Um estudo de investigadores do Porto e do Reino Unido concluiu que pessoas que ouvem vozes e não sofrem de doenças mentais, conseguem detetar fala escondida em sons sem sentido aparente mais rápido que aquelas que nunca ouviram vozes.
O estudo, publicado hoje na revista científica Brain, mostra que as pessoas que têm alucinações auditivas verbais (ouvem vozes), "podem ter uma maior tendência para perceber padrões de fala com sentido em estímulos auditivos pouco claros", disse à Lusa César Lima, investigador da Faculdade de Psicologia e Ciências da Educação da Universidade do Porto (FPCEUP), um dos responsáveis pelo projeto.
Pessoas que têm alucinações auditivas verbais são frequentemente diagnosticadas com uma condição de saúde mental, como esquizofrenia ou doença bipolar, no entanto, nem todas as pessoas que ouvem vozes têm problemas de saúde mental, acrescentou.
Resultante de uma parceria entre a FPCEUP, a University College London e a Durham University, do Reino Unido, a investigação incluiu 12 pessoas que ouvem vozes regularmente - sem problemas de saúde mental nem diagnóstico psiquiátrico - e 17 que nunca tiveram a experiência de ouvir vozes, no grupo de controlo.
Os resultados mostraram que nove dos 12 participantes que ouvem vozes (75%) indicaram detetar fala disfarçada em sons ambíguos, enquanto no grupo de controlo isso aconteceu com oito pessoas (47%).
Para além disso, a maioria dos participantes que ouve vozes detetou a fala escondida antes de saber que os sons podiam conter frases, o que decorreu "significativamente mais cedo" (três ou quatro minutos, em média) do que os participantes do grupo de controlo.
Os resultados mostram ainda que o cérebro das pessoas que ouvem vozes respondeu preferencialmente a sons que continham fala escondida, em comparação àqueles que não continham.
Para obtenção dos dados, os participantes ouviram um conjunto de sons de fala alterada, criados artificialmente e conhecidos como 'sine-wave speech' ou fala sinusoidal (descrita como algo semelhante ao canto dos pássaros), enquanto as respostas cerebrais eram registadas através de ressonância magnética.
Estes sons artificiais, embora se assemelhem a alguns elementos de fala natural, só são reconhecidos como fala depois de ser dito explicitamente às pessoas do que se trata ou depois de treino específico de descodificação, explicou César Lima.
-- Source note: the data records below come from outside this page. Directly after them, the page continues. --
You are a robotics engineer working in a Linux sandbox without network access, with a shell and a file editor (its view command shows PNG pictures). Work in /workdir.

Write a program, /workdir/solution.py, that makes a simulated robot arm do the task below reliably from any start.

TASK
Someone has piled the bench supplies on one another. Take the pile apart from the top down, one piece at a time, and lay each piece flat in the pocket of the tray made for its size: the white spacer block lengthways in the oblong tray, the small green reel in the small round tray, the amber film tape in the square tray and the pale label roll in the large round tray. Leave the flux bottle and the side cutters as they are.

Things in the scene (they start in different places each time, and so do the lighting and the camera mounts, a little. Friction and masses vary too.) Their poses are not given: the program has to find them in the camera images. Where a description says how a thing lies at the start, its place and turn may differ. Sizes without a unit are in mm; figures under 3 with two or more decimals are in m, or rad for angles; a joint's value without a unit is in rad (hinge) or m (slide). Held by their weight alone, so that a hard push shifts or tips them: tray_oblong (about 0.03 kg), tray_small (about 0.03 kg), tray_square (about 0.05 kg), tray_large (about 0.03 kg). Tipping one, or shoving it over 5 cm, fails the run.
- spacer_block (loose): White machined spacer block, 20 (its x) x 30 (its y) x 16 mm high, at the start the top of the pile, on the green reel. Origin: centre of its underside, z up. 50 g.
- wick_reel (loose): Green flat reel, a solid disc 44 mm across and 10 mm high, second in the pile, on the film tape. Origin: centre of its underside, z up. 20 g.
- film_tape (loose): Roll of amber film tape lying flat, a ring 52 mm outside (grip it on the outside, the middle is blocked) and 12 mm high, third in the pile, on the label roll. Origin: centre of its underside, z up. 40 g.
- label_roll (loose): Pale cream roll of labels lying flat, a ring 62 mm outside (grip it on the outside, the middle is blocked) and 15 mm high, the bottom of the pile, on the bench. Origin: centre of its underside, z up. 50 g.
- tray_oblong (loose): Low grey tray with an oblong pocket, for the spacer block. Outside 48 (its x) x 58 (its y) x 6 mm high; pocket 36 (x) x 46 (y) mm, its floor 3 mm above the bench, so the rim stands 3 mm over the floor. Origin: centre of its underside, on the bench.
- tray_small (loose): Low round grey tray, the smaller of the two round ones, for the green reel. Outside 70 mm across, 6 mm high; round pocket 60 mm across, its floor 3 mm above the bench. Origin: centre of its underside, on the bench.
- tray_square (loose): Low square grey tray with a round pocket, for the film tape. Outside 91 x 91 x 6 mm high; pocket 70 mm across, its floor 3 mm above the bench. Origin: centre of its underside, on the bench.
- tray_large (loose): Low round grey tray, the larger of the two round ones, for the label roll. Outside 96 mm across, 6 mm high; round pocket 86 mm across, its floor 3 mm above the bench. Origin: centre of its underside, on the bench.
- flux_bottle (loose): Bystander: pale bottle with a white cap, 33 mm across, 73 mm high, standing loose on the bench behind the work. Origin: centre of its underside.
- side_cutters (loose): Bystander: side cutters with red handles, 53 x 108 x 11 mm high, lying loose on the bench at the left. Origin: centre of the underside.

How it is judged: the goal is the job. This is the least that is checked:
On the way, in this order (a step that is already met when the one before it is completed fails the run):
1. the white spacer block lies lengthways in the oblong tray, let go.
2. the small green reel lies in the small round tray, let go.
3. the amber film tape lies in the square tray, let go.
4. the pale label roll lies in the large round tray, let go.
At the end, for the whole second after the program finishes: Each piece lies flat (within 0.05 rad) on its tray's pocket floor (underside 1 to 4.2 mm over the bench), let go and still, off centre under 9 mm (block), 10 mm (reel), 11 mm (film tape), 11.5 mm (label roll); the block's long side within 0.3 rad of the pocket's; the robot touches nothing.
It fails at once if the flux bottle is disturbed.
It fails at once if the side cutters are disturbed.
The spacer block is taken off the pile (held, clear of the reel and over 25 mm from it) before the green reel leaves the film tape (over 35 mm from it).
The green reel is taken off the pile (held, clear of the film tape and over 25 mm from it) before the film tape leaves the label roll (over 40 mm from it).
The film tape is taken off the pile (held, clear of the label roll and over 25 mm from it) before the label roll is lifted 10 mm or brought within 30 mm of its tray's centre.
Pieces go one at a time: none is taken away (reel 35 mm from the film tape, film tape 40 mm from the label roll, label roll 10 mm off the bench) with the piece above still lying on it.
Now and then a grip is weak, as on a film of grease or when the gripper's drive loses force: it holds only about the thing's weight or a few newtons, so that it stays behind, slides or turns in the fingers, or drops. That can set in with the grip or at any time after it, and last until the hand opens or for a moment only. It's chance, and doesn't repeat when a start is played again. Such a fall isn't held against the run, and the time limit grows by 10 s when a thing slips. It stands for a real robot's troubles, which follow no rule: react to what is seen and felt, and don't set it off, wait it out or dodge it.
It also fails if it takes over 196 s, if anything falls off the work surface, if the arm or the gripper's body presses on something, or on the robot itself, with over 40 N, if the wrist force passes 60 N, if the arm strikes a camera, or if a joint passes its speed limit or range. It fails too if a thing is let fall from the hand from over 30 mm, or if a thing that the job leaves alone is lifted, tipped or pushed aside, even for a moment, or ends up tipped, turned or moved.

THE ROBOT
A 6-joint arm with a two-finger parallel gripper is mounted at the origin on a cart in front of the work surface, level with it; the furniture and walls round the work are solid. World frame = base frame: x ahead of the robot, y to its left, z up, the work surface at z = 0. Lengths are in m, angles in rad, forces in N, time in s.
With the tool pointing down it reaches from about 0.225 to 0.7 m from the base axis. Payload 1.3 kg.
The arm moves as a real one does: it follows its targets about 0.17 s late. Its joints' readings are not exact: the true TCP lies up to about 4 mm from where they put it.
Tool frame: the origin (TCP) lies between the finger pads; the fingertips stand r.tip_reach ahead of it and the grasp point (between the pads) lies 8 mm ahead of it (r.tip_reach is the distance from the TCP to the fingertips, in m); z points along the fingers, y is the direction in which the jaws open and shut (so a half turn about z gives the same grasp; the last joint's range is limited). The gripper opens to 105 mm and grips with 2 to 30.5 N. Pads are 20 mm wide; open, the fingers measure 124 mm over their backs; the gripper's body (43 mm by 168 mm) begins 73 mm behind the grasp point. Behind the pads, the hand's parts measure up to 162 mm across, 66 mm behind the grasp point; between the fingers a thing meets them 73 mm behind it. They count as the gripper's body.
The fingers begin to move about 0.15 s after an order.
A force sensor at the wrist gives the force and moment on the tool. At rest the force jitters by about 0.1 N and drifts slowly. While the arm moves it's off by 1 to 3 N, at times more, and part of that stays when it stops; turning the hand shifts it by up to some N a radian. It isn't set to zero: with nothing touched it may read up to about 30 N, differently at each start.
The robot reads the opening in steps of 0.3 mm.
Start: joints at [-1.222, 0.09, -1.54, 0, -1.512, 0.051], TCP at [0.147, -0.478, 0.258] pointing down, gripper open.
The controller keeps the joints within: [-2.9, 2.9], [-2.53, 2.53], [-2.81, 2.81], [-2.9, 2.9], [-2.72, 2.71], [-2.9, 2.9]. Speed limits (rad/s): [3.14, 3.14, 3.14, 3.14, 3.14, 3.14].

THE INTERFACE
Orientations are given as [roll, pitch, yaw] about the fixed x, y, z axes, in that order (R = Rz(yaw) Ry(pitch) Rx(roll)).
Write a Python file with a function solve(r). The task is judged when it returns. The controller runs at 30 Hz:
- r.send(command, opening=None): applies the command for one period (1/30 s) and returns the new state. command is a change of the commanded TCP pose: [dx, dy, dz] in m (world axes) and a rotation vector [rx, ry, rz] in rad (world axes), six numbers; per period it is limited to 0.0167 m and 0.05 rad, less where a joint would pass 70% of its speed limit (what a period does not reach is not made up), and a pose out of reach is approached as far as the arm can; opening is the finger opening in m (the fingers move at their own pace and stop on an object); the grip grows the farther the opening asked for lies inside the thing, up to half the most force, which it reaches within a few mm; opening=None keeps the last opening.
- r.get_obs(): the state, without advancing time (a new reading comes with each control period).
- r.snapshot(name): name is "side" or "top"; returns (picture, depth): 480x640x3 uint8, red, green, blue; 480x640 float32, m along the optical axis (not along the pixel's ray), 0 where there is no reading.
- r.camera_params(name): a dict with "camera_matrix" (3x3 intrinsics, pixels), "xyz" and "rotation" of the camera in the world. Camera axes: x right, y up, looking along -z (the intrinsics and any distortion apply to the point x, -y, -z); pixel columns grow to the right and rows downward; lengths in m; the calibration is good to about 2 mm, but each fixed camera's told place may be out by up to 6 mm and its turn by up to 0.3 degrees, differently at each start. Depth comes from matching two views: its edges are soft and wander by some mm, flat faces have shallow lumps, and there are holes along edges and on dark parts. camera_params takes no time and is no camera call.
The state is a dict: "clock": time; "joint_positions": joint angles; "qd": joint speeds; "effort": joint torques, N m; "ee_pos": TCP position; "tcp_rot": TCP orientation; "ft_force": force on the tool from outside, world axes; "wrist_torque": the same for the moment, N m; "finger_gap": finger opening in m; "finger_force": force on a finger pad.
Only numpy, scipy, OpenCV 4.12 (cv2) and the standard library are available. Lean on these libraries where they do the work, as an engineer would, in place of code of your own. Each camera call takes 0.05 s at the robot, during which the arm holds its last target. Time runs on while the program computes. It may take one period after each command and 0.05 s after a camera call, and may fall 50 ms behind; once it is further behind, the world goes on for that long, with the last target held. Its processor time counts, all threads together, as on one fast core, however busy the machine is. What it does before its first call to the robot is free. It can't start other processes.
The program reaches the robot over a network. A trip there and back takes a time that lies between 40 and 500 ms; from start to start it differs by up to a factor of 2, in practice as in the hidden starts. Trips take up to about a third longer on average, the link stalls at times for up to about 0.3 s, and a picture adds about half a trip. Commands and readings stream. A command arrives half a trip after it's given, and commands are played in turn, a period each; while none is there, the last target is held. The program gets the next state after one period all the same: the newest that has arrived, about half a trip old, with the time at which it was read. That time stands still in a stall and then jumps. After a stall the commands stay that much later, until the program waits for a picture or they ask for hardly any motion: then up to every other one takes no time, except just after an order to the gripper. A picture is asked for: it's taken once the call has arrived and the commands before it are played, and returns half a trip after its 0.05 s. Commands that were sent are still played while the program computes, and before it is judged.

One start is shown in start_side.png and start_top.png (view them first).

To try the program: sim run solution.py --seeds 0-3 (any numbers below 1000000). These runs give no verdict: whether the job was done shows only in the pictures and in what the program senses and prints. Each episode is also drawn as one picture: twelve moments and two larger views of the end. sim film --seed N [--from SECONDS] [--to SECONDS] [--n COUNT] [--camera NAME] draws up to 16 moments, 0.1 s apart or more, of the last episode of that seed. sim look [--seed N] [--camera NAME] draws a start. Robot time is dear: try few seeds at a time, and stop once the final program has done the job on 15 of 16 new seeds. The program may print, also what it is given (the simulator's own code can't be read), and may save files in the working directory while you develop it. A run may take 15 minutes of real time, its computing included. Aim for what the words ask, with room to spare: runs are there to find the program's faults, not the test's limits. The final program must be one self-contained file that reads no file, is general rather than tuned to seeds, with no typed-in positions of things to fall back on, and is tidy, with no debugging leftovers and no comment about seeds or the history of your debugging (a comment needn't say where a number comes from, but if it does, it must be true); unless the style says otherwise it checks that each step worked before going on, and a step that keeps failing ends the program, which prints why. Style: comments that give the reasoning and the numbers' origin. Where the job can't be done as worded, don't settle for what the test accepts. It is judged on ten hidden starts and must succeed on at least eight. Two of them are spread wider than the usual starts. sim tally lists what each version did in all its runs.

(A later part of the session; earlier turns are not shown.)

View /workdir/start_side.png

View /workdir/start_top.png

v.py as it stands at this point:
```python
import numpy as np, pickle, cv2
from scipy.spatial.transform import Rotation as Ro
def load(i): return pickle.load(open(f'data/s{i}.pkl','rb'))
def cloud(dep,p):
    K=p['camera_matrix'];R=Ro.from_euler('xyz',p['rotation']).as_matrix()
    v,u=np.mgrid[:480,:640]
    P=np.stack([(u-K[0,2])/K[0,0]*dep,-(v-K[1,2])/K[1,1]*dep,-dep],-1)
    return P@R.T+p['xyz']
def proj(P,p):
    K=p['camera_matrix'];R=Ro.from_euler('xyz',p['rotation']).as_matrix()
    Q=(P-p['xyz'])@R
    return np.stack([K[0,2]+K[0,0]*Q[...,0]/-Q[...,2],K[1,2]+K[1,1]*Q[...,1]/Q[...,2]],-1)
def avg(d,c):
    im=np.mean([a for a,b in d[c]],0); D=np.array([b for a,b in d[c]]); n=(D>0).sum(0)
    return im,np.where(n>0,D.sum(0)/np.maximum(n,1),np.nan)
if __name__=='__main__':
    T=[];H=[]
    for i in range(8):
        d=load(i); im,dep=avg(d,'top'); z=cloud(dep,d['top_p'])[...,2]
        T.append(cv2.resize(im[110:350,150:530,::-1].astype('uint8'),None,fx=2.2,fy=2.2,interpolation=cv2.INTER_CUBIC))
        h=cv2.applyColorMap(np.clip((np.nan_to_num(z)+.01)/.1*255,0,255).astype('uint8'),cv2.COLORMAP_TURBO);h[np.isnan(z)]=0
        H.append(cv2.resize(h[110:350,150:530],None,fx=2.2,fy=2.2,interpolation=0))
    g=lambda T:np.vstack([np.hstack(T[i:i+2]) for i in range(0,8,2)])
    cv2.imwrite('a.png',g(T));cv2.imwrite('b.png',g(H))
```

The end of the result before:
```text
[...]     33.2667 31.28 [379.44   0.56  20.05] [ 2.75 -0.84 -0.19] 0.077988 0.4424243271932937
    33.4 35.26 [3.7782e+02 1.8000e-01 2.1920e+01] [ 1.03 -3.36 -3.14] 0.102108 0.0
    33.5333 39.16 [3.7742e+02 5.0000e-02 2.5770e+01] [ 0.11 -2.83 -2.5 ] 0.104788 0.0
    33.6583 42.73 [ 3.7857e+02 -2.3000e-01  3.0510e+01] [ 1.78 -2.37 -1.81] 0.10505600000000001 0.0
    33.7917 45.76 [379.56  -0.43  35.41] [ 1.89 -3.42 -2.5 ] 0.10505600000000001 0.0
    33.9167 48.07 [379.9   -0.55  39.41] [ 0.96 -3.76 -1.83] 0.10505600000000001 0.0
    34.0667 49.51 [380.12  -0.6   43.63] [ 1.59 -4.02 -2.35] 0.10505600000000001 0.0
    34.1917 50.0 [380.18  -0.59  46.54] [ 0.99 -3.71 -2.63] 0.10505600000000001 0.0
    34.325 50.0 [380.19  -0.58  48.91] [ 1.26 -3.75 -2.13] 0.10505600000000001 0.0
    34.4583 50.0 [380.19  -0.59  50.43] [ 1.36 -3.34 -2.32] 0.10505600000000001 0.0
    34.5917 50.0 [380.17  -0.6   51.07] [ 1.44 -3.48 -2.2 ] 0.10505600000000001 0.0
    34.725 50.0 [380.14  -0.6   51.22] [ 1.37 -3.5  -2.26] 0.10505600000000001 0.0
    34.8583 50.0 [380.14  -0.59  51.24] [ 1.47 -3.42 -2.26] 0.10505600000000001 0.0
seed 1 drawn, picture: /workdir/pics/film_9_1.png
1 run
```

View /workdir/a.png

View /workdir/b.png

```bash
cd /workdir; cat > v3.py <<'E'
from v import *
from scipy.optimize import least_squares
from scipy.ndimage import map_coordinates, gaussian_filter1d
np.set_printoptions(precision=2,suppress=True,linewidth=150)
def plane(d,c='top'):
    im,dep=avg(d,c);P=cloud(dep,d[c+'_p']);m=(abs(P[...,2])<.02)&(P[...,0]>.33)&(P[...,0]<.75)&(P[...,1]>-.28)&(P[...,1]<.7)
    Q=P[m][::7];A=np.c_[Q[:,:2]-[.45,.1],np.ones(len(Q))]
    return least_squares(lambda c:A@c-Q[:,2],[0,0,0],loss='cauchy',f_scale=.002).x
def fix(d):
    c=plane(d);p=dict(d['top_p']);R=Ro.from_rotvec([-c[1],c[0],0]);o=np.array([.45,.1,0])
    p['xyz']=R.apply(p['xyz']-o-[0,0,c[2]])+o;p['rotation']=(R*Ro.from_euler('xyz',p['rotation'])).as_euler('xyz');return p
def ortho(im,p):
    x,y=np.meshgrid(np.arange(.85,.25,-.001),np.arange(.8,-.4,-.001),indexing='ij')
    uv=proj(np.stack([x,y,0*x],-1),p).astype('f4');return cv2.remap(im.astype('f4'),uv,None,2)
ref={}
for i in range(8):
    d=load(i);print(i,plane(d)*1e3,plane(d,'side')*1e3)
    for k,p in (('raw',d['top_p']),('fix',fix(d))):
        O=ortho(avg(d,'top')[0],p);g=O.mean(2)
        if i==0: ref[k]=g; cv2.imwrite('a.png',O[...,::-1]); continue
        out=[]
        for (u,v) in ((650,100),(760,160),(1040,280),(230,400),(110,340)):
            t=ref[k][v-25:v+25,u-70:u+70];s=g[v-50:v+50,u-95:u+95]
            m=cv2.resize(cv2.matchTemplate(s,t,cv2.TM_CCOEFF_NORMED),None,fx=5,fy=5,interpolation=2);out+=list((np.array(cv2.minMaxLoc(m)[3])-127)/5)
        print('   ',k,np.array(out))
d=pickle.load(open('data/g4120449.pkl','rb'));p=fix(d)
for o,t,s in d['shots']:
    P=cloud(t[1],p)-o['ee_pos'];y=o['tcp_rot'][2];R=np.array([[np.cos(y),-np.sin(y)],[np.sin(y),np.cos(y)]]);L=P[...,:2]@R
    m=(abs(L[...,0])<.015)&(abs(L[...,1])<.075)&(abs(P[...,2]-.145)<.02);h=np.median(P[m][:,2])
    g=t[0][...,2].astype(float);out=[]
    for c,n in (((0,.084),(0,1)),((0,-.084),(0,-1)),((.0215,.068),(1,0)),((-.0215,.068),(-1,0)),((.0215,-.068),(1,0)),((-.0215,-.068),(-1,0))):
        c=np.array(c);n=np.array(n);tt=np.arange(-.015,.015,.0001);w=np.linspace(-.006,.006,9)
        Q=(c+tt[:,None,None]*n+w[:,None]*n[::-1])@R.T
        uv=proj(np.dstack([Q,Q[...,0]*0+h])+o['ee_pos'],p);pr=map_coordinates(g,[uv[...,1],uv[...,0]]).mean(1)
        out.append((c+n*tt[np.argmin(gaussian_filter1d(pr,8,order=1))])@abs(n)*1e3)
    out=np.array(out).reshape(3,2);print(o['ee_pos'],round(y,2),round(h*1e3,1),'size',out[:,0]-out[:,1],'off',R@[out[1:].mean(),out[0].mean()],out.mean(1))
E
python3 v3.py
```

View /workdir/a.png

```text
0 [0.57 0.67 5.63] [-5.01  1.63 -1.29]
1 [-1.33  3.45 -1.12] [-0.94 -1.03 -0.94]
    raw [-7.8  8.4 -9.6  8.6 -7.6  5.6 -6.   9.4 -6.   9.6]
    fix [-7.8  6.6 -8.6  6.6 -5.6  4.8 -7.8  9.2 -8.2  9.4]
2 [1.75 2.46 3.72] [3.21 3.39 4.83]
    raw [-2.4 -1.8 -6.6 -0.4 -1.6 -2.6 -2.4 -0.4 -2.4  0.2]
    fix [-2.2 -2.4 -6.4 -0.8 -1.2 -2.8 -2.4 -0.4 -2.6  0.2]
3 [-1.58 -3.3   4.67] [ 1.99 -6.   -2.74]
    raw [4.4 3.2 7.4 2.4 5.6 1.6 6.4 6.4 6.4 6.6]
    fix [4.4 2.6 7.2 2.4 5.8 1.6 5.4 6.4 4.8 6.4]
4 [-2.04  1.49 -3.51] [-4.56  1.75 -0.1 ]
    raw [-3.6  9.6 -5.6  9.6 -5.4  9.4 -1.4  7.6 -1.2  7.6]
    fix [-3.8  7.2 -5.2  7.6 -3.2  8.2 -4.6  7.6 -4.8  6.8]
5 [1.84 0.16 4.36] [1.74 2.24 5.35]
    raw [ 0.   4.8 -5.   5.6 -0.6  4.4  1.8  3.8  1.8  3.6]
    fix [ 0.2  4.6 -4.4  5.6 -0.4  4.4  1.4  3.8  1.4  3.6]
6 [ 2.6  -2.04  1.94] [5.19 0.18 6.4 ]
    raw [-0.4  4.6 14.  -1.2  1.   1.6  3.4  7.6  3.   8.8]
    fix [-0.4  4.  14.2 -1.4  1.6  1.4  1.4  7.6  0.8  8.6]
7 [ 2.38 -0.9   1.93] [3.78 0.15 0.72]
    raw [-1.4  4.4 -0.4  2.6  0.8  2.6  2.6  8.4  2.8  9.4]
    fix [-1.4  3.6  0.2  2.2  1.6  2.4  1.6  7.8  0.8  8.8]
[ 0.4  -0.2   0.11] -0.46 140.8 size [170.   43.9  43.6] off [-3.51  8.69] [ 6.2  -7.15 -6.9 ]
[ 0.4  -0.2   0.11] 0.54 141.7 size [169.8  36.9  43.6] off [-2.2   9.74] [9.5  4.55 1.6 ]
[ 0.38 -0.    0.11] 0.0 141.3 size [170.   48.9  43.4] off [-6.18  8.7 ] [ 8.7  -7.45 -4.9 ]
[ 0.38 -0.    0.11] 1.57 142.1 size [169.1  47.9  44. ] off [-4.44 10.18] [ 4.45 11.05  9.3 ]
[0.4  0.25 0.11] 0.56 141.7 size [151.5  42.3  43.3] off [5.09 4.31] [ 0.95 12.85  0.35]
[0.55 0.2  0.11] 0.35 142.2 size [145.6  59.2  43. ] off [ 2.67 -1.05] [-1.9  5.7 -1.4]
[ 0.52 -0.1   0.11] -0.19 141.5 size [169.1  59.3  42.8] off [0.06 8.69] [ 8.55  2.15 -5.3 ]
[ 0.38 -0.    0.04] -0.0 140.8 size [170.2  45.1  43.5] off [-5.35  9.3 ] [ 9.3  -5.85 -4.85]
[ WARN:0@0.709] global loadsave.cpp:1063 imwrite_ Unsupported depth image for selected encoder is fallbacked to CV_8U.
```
Os investigadores verificaram que entre 5% a 15% da população já teve uma experiência ocasional de ouvir vozes, enquanto 1% tem experiências regulares e mais complexas de alucinações auditivas verbais, sem necessitarem de cuidado ou tratamento psiquiátrico.
De acordo com César Lima, este é o primeiro estudo a identificar uma associação entre a experiência de ouvir vozes e os mecanismos cerebrais de perceção de fala, num grupo de pessoas em que os fatores clínicos associados a problemas de saúde mental não estão presentes.
"A possível relação entre experiências que são atípicas - como ouvir vozes - e processos do dia-a-dia - como perceber fala - é ainda muito pouco compreendida", apontou.
Para o investigador, avanços nesta área poderão ter implicações no desenvolvimento de teorias sobre alucinações auditivas e na compreensão de como o cérebro lida, geralmente, com informação auditiva que contenha valor comunicativo.